Chemical & Physical Biology
Structure and function of proteins and their complexes play crucial roles in virtually all RIMLS research projects. Understanding their role and interactions on a molecular level and in a cellular context is an ultimate goal of increasing importance.
1) At the molecular level this subtheme aims at optimally exploiting the potential of (bio)molecular chemistry to modify, design and mimic proteins and their building blocks with the purpose to modulate and analyse their activities and properties in the (sub)cellular environment. This is best illustrated by the following examples: (i) novel bio-orthogonal conjugation methods to study and interfere with biological processes; (ii) stimulus-responsive cell penetrating peptides; (iii) use of non-proteinogenic amino acids in diagnosis and treatment of disease; (iv) mimicking cellular synthetic processes in microenvironments; and (v) hybrid cell systems: incorporation of synthetic components into living cells.

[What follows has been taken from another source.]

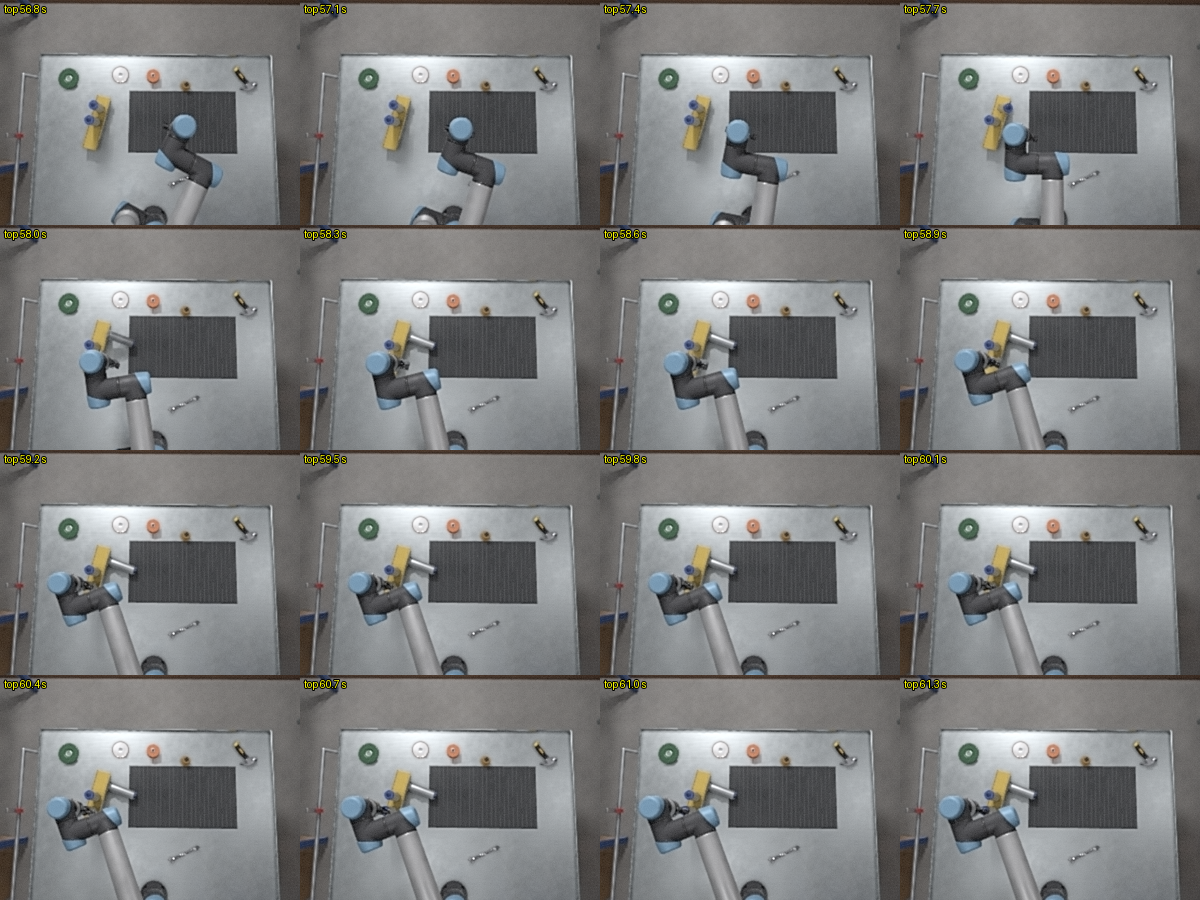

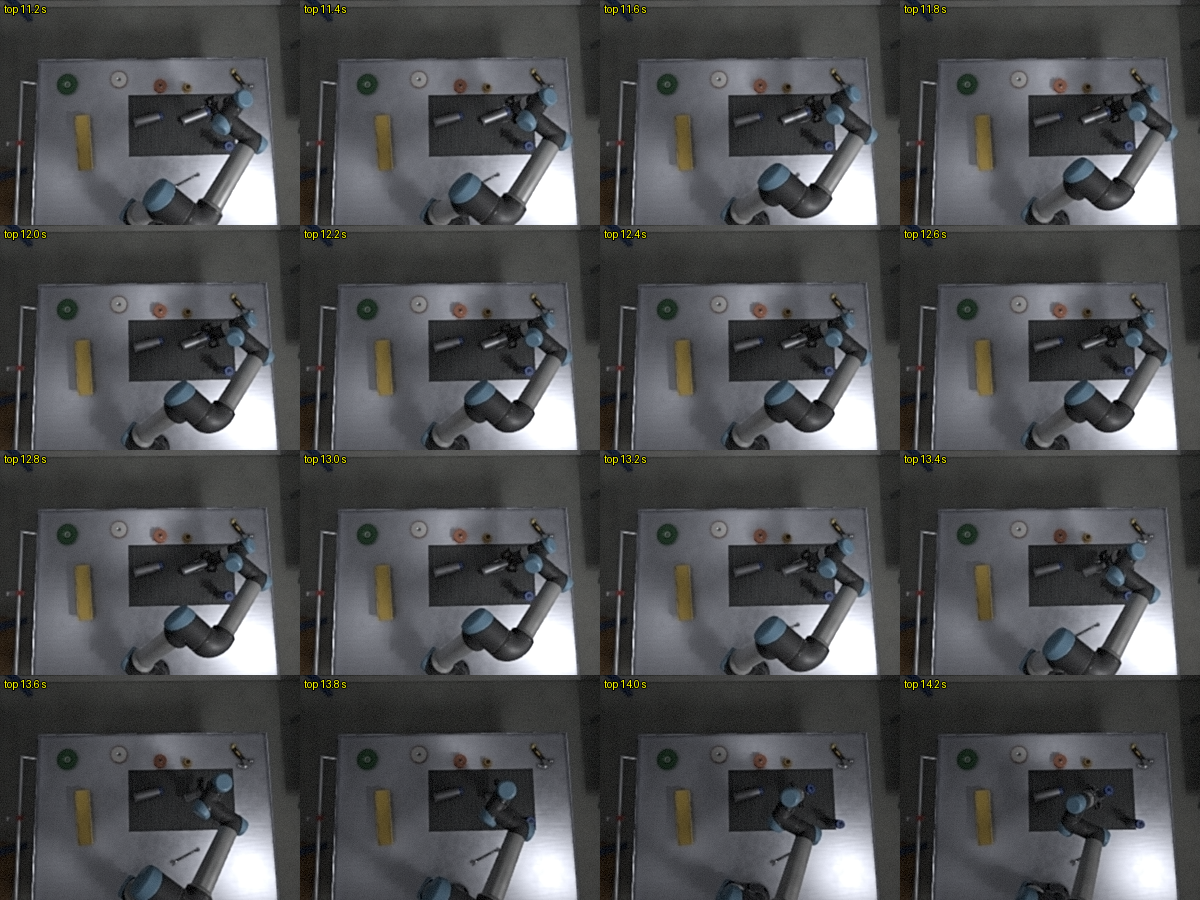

2) At the cellular and multicellular level this theme deals with elucidation of protein structure and protein-protein interactions. Research topics are: (i) post-transcriptional events in gene expression; (ii) cellular signalling pathways; (iii) (de)activation mechanisms of tyrosine kinases and tyrosine phosphatases; (iv) external control of cellular proliferation and differentiation; and (v) molecular probing of vascular pathology and angiogenesis.